Омут | страница 48



— Не стану притворяться, будто очень уж опечалена случившимся. Как только все эти неприятности закончатся и ты согласишься решить этот вопрос, официально, мы идем в суд.

— Я сделаю, как ты хочешь, — слабо произнес он. — Ты достаточно долго ждала доли моего состояния. Теперь ты ее получишь.

— И долю Кэти, — не сдавалась она. — Не забывай о Кэти. Она вот-вот станет взрослой.
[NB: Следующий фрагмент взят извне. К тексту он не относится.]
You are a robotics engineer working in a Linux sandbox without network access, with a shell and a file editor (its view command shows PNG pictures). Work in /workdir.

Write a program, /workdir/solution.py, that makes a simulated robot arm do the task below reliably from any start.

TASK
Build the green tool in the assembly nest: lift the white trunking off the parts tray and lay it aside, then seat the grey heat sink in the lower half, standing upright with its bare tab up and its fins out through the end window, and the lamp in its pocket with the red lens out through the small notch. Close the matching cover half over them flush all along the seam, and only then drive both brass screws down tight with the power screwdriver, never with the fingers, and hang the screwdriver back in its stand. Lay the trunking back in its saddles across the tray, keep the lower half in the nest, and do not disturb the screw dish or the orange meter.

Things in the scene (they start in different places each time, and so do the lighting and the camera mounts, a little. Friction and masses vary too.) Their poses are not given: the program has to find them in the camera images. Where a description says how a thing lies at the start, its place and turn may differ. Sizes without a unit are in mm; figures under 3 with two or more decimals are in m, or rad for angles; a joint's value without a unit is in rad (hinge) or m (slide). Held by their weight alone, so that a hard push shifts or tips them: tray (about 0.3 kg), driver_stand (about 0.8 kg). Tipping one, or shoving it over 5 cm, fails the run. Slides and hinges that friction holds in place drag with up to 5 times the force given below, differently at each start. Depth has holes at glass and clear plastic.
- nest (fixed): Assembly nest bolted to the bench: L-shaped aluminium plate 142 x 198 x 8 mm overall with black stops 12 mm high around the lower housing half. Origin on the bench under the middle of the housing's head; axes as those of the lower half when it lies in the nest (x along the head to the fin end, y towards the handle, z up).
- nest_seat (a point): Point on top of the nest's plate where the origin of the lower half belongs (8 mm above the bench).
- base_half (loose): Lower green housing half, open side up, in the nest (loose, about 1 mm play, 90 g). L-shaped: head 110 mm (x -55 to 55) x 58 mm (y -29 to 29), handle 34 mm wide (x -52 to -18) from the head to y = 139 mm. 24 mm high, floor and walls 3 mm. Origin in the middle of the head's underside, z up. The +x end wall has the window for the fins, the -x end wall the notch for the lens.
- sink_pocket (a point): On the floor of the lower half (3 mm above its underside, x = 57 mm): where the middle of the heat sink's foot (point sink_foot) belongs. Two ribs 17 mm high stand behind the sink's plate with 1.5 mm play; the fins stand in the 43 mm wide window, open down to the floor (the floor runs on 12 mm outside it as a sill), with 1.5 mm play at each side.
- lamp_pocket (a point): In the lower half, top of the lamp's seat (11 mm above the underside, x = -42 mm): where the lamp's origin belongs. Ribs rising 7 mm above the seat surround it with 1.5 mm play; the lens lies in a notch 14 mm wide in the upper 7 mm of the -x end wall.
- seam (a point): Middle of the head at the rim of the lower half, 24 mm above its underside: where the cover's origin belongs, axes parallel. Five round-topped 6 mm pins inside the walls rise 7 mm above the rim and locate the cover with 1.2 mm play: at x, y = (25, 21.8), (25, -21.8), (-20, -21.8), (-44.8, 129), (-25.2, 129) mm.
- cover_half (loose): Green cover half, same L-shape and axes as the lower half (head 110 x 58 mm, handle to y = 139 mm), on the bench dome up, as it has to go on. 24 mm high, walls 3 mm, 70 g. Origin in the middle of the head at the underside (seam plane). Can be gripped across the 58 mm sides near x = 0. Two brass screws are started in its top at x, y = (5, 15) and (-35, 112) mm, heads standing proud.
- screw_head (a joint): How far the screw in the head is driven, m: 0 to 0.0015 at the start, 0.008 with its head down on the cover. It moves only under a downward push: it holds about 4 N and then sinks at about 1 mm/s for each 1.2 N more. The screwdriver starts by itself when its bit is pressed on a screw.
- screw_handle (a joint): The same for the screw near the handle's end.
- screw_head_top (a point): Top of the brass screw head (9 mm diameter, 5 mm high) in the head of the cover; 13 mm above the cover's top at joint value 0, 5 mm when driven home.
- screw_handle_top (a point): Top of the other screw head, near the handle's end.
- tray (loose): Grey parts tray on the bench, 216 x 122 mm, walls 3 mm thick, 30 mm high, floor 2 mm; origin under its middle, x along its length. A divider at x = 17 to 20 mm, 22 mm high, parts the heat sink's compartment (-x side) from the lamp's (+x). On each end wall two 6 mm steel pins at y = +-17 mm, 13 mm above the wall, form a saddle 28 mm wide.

— Я ее не забыл. Кэти останется со мной, Мод.

— Она будет жить втроем, по-твоему? Я не думаю, что она согласится, да и я не хочу. Фрэнсис...

Сделав над собой усилие, Джеймс сказал:

— Фрэнсис тут ни при чем. Он не вписывается в картину наших семейных отношений.

— Фрэнсис или кто-нибудь вроде него... Я знаю твои склонности, Джеймс.

— Нет, Кэти будет со мной — это все, чего я от тебя хочу.

— Я знаю, чего ты хочешь. Ты хочешь, чтоб рядом с тобой был здоровый нормальный человек, чтоб обвиться вокруг него, подобно ползучему растению, пить его соки. Ты пытался такое проделать со мной, но я разорвала твои путы. И ты не будешь виться вокруг Кэти, Джеймс. Я уезжаю отсюда и забираю ее с собой.

— Нет. Нет, — слово выползло из-под раздвижных дверей, сопровождаемое хныканьем. — И ты... Мод, не должна оставлять меня одного.

— У тебя есть друзья, — заметила она не без иронии.

— Не покидай меня, Мод. Я боюсь оставаться один. Вы обе нужны мне, намного больше, чем ты думаешь. — Мне показалось, что с Джеймсом сейчас начнется истерика.

— Пятнадцать лет ты пренебрегал мной. Когда наконец у меня появилась возможность уйти...

— Ты должна остаться, Мод. Это твой долг — остаться со мной. Я не могу быть один.

— Будь мужчиной, — произнесла она твердо. — Во мне не просыпается никаких чувств, если я слышу жалобный писк медузы.

— Ты привыкла... любить меня...

— Да неужели?

— Ты же хотела быть моей женой, заботиться обо мне.

— Это было давным-давно. Не могу вспомнить когда.

Я услышал, как в соседней комнате с шумом двинули стулом или креслом.

— Шлюха! — вскрикнул Джеймс, задыхаясь (это было то самое слово, которое привлекло мое внимание в первый раз). — Шлюха! Распутная, холодная потаскуха. Я ненавижу тебя!

— Любую женщину расхолаживает, — произнесла она нарочито четко и ясно, — муж, который... фея.

— Негодная... развратница. — Цезуру между его словами заполнил, кажется, удар, шлепок по живому. Потом что-то глухо стукнулось об пол. Его колени, что ли? — Прости меня, о, прости меня, Мод, — услышал я внезапно. — Ты ударил меня. Ты причинил мне боль! Ты?